Brent Cross Cricklewood is a planned new town centre development in Hendon and Cricklewood. The development is planned to cost around £4.5 billion to construct and will include 7,500 homes, 4,000,000 sq ft (370,000 m2) of offices, four parks, transport improvements and a 592,000 sq ft (55,000 m2) extension of Brent Cross Shopping Centre. The developers of the scheme are Hammerson and Standard Life. Construction is planned to start in 2018 and be completed in 2021-22.

Transport

The London Underground stations nearest to the shopping centre are Brent Cross and Hendon Central, both on the Northern line. According to the council, both "feel very remote and lack adequate pedestrian links and signage", and the 10 to 15-minute walks are through "a hostile pedestrian environment.".

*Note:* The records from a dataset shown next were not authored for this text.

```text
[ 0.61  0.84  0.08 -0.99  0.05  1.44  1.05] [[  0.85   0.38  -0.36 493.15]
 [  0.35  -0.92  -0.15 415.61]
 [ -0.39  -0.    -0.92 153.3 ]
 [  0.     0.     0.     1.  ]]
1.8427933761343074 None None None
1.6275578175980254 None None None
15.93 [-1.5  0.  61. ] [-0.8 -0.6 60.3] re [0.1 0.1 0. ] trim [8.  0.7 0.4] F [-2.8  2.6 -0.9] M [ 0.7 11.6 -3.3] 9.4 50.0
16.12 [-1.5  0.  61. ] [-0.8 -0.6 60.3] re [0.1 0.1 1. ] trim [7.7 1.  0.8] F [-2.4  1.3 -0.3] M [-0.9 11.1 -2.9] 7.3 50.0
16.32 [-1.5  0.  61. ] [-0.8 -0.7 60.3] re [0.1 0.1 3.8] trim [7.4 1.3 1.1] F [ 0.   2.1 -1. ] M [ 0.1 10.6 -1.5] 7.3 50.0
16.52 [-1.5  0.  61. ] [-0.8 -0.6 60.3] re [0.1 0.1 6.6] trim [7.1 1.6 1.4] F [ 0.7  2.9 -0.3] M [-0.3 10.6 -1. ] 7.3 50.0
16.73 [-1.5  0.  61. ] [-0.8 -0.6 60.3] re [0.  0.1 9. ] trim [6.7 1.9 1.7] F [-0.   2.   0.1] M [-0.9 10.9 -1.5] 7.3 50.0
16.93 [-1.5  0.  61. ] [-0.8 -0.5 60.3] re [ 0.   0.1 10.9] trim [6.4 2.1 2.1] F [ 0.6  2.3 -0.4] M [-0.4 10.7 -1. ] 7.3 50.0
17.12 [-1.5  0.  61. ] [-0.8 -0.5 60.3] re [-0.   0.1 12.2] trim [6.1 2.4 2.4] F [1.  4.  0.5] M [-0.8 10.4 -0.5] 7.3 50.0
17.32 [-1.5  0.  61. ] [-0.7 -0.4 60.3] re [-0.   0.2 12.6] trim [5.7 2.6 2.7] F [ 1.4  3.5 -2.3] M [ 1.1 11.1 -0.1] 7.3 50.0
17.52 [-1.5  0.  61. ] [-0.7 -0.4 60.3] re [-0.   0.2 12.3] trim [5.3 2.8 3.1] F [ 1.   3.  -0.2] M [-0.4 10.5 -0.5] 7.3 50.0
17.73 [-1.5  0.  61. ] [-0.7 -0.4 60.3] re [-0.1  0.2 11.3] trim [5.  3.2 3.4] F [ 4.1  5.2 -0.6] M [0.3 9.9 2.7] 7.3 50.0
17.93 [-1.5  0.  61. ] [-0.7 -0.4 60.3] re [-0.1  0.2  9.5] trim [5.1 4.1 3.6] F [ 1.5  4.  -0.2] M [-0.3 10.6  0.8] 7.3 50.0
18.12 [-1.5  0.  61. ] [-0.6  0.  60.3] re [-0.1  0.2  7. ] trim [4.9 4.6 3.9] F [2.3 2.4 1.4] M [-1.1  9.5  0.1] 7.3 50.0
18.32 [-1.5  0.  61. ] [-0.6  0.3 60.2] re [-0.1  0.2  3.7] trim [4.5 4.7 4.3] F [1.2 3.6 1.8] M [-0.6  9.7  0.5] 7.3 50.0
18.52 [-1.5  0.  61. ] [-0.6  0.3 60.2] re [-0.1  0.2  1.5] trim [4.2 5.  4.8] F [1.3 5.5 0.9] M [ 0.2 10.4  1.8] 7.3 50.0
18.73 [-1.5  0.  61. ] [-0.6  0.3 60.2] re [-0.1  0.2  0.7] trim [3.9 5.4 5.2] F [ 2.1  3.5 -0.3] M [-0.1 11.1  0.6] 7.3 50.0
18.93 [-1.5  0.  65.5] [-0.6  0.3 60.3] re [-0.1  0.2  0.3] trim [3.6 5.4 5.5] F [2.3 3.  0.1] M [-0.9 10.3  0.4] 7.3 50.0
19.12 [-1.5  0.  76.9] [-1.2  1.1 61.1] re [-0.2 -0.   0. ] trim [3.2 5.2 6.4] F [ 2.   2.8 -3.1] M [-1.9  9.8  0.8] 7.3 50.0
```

The bus station adjacent to the shopping centre is served by 13 bus routes. It is open 24 hours a day and when the shopping centre is closed a cash machine, some phone boxes and drinks and confectionery machines remain accessible.

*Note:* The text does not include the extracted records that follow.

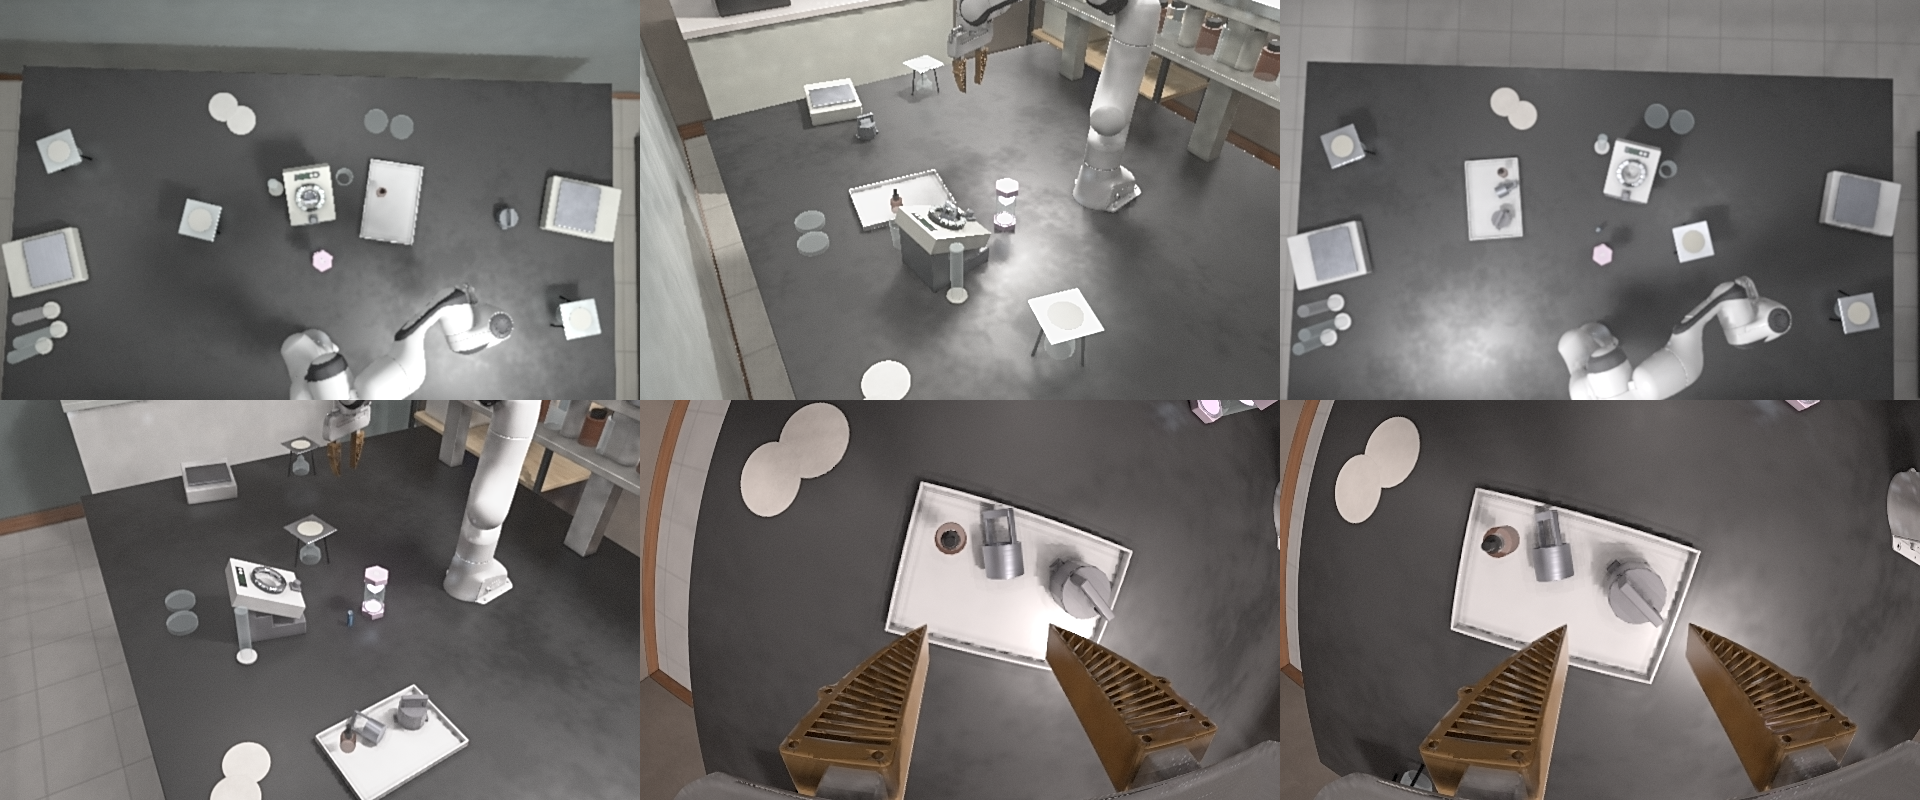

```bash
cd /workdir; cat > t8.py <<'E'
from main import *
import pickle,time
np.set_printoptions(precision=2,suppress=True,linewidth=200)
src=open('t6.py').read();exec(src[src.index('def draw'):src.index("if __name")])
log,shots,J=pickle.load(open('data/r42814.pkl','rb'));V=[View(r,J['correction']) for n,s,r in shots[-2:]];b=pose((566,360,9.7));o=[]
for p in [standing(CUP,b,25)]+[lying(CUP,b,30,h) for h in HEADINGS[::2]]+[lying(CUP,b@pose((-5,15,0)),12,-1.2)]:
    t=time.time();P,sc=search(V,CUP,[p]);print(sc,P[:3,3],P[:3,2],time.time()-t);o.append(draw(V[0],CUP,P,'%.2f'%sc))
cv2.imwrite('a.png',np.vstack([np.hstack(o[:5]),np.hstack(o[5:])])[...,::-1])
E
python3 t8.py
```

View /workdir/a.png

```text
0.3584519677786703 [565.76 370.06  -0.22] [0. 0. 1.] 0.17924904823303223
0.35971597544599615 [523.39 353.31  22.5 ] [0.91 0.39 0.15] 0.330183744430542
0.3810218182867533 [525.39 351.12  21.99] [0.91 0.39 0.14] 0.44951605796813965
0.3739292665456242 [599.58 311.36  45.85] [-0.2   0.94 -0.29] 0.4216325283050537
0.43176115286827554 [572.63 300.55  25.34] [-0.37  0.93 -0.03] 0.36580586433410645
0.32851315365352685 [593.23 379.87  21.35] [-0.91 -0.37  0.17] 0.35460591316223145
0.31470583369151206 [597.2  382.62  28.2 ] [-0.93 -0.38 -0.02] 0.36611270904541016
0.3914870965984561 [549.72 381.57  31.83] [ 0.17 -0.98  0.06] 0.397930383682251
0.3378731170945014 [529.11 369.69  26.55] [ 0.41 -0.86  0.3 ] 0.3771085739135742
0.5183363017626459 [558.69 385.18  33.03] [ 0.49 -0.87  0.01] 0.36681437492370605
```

Proposed Transport Improvements

Transport schemes have been proposed involving Brent Cross, as part of, or concurrent to, the Brent Cross Cricklewood development. These include

  • measures promoted by the Brent Cross Cricklewood developers but the subjects of objections to their planning application, including
  • a new railway station on the Thameslink line
  • new bridges over the A406 North Circular, but the removal of another bridge
  • moving the bus station closer to the A406 North Circular
  • significant changes to the road network within and around the development.
  • the West London Orbital underground railway, promoted by the West London Business group
  • the FastBus limited-stop bus service (to reach Brent Cross in a second phase), promoted by - the Park Royal Partnership business group, London Borough of Brent and London Borough of Ealing
  • the North and West London Light railway, promoted by the London Group of the Campaign for Better Transport (UK), to link Brent Cross, Wembley, Ealing Broadway, West Hampstead, Colindale and Finchley Central.